De belanghebbende heeft in cassatie twee middelen voorgesteld, maar de Hoge Raad oordeelde dat deze middelen niet tot cassatie konden leiden. De Hoge Raad stelde vast dat er geen noodzaak was voor nadere motivering, aangezien de middelen niet leidden tot beantwoording van rechtsvragen die van belang zijn voor de rechtseenheid of de rechtsontwikkeling. Dit betekent dat de Hoge Raad de eerdere uitspraken van de lagere rechters in stand liet.

Daarnaast oordeelde de Hoge Raad dat er geen termen aanwezig waren voor een veroordeling in de proceskosten. De beslissing van de Hoge Raad was dat het beroep in cassatie ongegrond werd verklaard, waarmee de uitspraak van het Gerechtshof Amsterdam werd bevestigd.

Uitspraak

27 januari 2017
Nr. 16/03881
Arres
gewezen op het beroep in cassatie van
[X]te
[Z](hierna: belanghebbende) tegen de uitspraak van het
Gerechtshof Amsterdamvan 23 juni 2016, nrs. 14/00079 tot en met 14/00086, op het hoger beroep van de Inspecteur tegen een uitspraak van de Rechtbank Noord-Holland (nrs. AWB 13/1840 tot en met AWB 13/1847) betreffende de aan belanghebbende over de jaren 1999 tot en met 2005 opgelegde navorderingsaanslagen in de inkomstenbelasting/premie volksverzekeringen, de over het jaar 2000 opgelegde navorderingsaanslag vermogensbelasting en de daarbij gegeven beschikkingen inzake heffingsrente.

1.Geding in cassatie

Belanghebbende heeft tegen ’s Hofs uitspraak beroep in cassatie ingesteld en daarbij twee middelen voorgesteld.
De Staatssecretaris van Financiën heeft een verweerschrift ingediend.

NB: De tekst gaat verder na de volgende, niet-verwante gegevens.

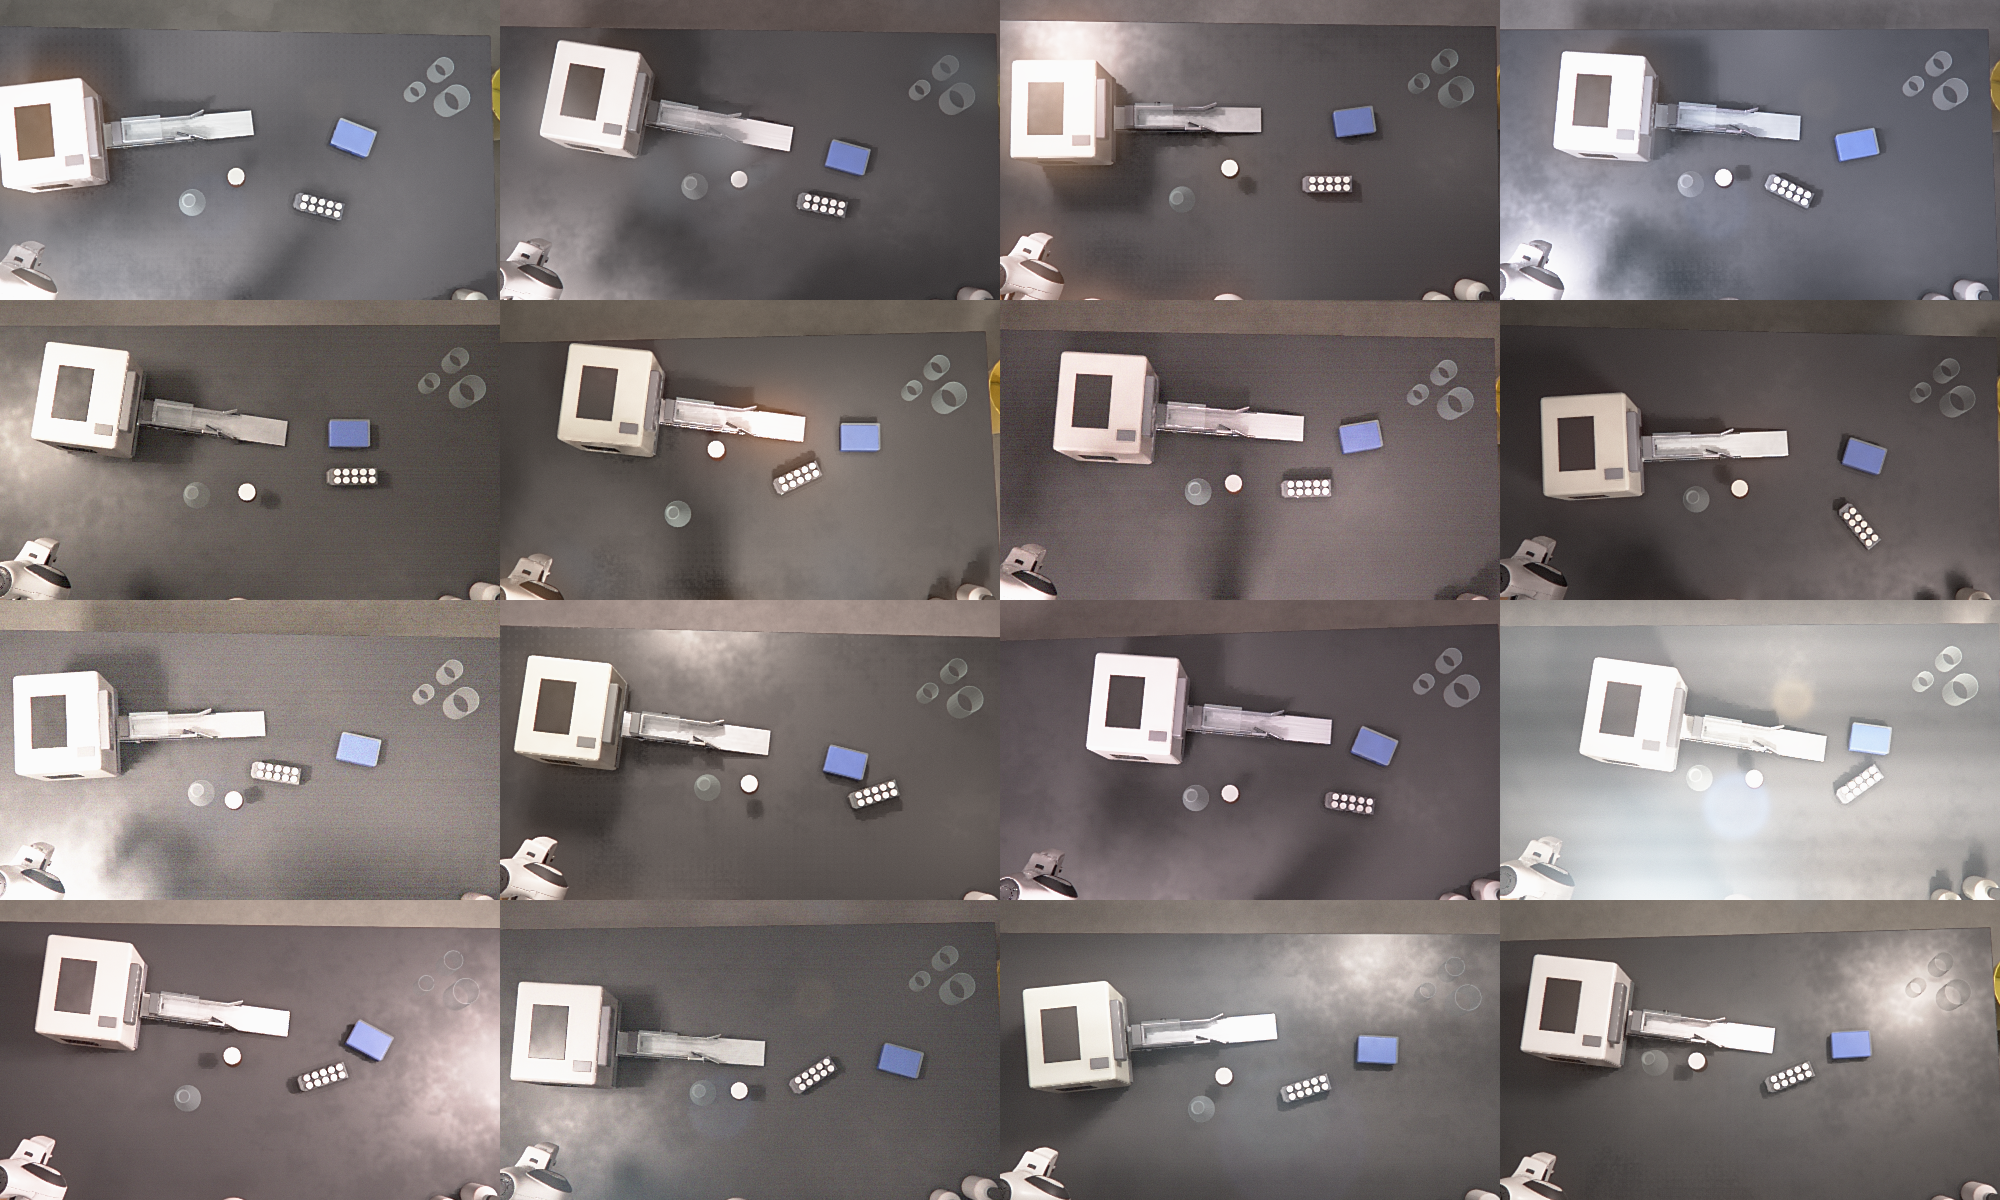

2.Beoordeling van de middelen

De middelen kunnen niet tot cassatie leiden. Dit behoeft, gezien artikel 81, lid 1, van de Wet op de rechterlijke organisatie, geen nadere motivering, nu de middelen niet nopen tot beantwoording van rechtsvragen in het belang van de rechtseenheid of de rechtsontwikkeling.

3.Proceskosten

De Hoge Raad acht geen termen aanwezig voor een veroordeling in de proceskosten.

4.Beslissing

De Hoge Raad verklaart het beroep in cassatie ongegrond.
Dit arrest is gewezen door de vice-president R.J. Koopman als voorzitter, en de raadsheren M.A. Fierstra en J. Wortel, in tegenwoordigheid van de waarnemend griffier F. Treuren, en in het openbaar uitgesproken op 27 januari 2017.